Corona hat auch in der Verpackungsbranche Trends beschleunigt. Unternehmen suchen nach nachhaltigen Alternativen zu Einwegverpackungen. Die Industrie muss sich anpassen, denn weltweit verschärfen Regierungen die Gesetzgebung.
April 2021
Autoren: Jenny Eberhardt und Quentin Blommaert
Die finnische Molkerei Valio füllt die Milch, die sie aus Russland bezieht, seit Neuestem in Tetra Paks ab, die zu 80 Prozent aus pflanzlichen Rohstoffen bestehen. Die Biokartons kommen aus Deutschland und Italien. Der Sankt Petersburger Käsehersteller Neva Milk hat gemeinsam mit dem süddeutschen Maschinenbauer Multivac eine spezielle Kunststoffpackung entwickelt, die weniger Materialeinsatz erfordert und sich schnell zersetzt. Und sein ebenfalls deutscher Konkurrent Optima testet in Brasilien die Umstellung von Plastik auf Papier, zumindest für Kunden, die sich solche grünen Verpackungen wünschen.

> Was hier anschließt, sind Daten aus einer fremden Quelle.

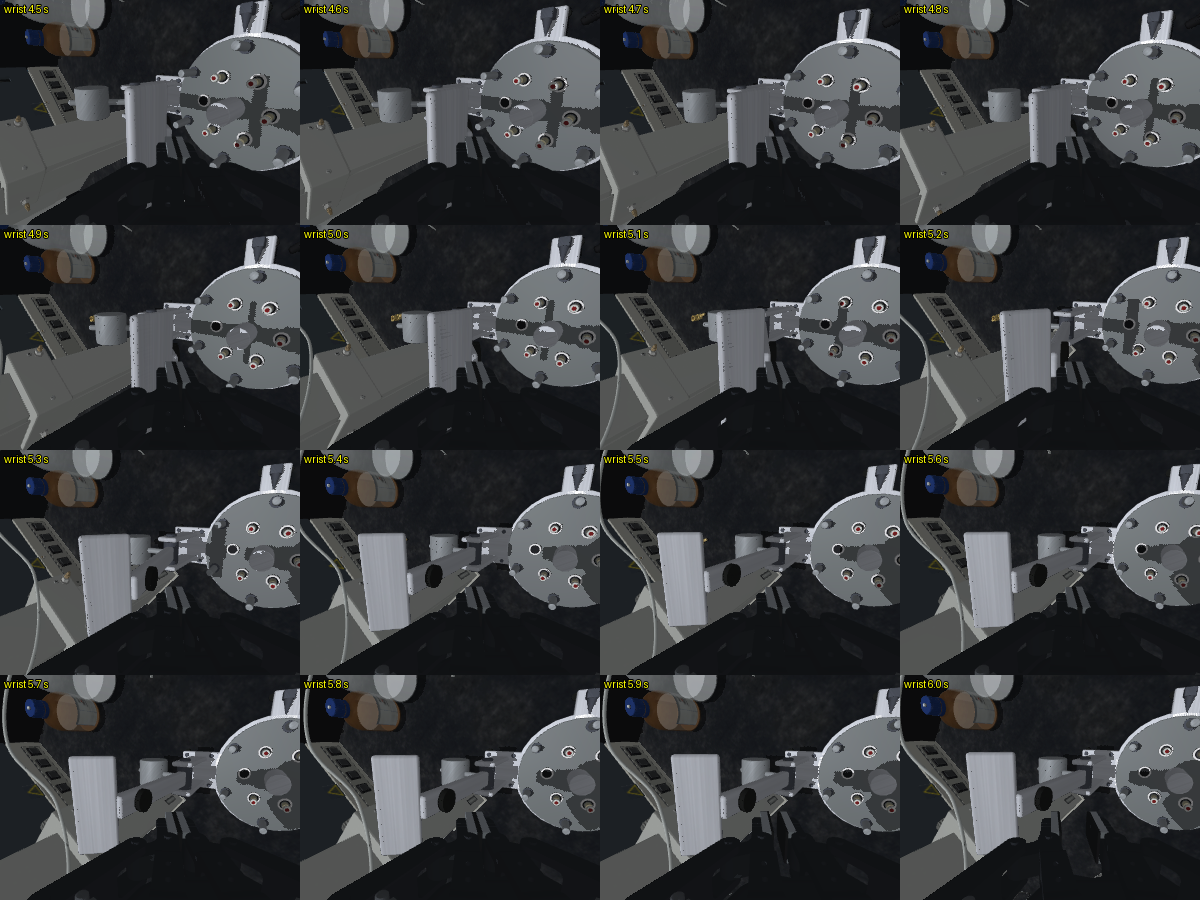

Drei Beispiele für internationale Projekte deutscher Verpackungstechniker. Sie alle zeigen: Der Trend in der Branche geht mit Macht in Richtung Nachhaltigkeit. Für deutsche Unternehmen ist das Herausforderung und Chance zugleich. Mit innovativen, nachhaltigen Produkten schlagen hiesige Anlagenbauer, Kunststoff- und Papierspezialisten drei Fliegen mit einer Klappe. Sie stellen sich auf die Wünsche ihrer Kunden ein. Sie bereiten sich auf die weltweit schärferen gesetzlichen Regeln vor, die in den nächsten Monaten und Jahren auf sie zukommen. Und sie lassen die Betriebskosten in der Verpackungstechnik sinken – zumindest mittel- bis langfristig.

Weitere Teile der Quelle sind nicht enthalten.